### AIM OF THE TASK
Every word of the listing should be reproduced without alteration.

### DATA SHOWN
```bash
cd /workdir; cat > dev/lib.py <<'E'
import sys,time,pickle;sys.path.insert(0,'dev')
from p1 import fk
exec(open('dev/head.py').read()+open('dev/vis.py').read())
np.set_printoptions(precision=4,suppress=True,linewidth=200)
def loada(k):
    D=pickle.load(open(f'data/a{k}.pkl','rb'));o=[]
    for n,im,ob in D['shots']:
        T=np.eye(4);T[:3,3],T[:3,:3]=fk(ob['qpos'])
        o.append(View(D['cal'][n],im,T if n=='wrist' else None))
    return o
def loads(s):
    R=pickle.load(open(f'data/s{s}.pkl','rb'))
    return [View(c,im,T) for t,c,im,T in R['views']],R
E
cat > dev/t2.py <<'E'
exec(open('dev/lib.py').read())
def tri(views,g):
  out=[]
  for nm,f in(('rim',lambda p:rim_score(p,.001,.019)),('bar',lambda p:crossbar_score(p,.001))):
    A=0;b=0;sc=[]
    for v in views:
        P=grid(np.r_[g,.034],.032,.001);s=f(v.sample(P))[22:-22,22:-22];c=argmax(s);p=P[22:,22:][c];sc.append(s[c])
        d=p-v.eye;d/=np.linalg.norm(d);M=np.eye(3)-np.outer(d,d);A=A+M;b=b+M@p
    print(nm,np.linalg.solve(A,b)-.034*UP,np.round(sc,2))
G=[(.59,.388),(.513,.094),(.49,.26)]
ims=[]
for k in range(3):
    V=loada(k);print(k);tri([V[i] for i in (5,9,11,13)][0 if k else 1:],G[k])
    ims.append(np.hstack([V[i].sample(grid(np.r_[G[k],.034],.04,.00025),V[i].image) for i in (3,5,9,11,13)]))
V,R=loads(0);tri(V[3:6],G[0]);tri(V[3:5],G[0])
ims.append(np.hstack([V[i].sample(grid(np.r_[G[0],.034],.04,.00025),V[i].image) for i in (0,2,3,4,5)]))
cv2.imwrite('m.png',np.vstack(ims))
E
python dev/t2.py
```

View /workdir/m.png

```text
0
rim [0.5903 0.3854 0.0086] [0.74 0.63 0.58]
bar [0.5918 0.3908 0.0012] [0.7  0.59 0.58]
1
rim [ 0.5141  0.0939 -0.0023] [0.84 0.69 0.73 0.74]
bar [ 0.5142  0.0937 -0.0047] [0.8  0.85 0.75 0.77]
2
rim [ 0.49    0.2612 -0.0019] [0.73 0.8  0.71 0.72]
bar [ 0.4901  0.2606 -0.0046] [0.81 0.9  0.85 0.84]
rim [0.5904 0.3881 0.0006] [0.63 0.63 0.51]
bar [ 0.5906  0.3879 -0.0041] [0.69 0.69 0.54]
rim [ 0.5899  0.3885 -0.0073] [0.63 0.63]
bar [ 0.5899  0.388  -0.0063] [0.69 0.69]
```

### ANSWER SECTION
```bash
cd /workdir; cat > dev/lib.py <<'E'
import sys,time,pickle;sys.path.insert(0,'dev')
from p1 import fk
exec(open('dev/head.py').read()+open('dev/vis.py').read())
np.set_printoptions(precision=4,suppress=True,linewidth=200)
def loada(k):
    D=pickle.load(open(f'data/a{k}.pkl','rb'));o=[]
    for n,im,ob in D['shots']:
        T=np.eye(4);T[:3,3],T[:3,:3]=fk(ob['qpos'])
        o.append(View(D['cal'][n],im,T if n=='wrist' else None))
    return o
def loads(s):
    R=pickle.load(open(f'data/s{s}.pkl','rb'))
    return [View(c,im,T) for t,c,im,T in R['views']],R
E
cat > dev/t2.py <<'E'
exec(open('dev/lib.py').read())
def tri(views,g):
  out=[]
  for nm,f in(('rim',lambda p:rim_score(p,.001,.019)),('bar',lambda p:crossbar_score(p,.001))):
    A=0;b=0;sc=[]
    for v in views:
        P=grid(np.r_[g,.034],.032,.001);s=f(v.sample(P))[22:-22,22:-22];c=argmax(s);p=P[22:,22:][c];sc.append(s[c])
        d=p-v.eye;d/=np.linalg.norm(d);M=np.eye(3)-np.outer(d,d);A=A+M;b=b+M@p
    print(nm,np.linalg.solve(A,b)-.034*UP,np.round(sc,2))
G=[(.59,.388),(.513,.094),(.49,.26)]
ims=[]
for k in range(3):
    V=loada(k);print(k);tri([V[i] for i in (5,9,11,13)][0 if k else 1:],G[k])
    ims.append(np.hstack([V[i].sample(grid(np.r_[G[k],.034],.04,.00025),V[i].image) for i in (3,5,9,11,13)]))
V,R=loads(0);tri(V[3:6],G[0]);tri(V[3:5],G[0])
ims.append(np.hstack([V[i].sample(grid(np.r_[G[0],.034],.04,.00025),V[i].image) for i in (0,2,3,4,5)]))
cv2.imwrite('m.png',np.vstack(ims))
E
python dev/t2.py
```

View /workdir/m.png

```text
0
rim [0.5903 0.3854 0.0086] [0.74 0.63 0.58]
bar [0.5918 0.3908 0.0012] [0.7  0.59 0.58]
1
rim [ 0.5141  0.0939 -0.0023] [0.84 0.69 0.73 0.74]
bar [ 0.5142  0.0937 -0.0047] [0.8  0.85 0.75 0.77]
2
rim [ 0.49    0.2612 -0.0019] [0.73 0.8  0.71 0.72]
bar [ 0.4901  0.2606 -0.0046] [0.81 0.9  0.85 0.84]
rim [0.5904 0.3881 0.0006] [0.63 0.63 0.51]
bar [ 0.5906  0.3879 -0.0041] [0.69 0.69 0.54]
rim [ 0.5899  0.3885 -0.0073] [0.63 0.63]
bar [ 0.5899  0.388  -0.0063] [0.69 0.69]
```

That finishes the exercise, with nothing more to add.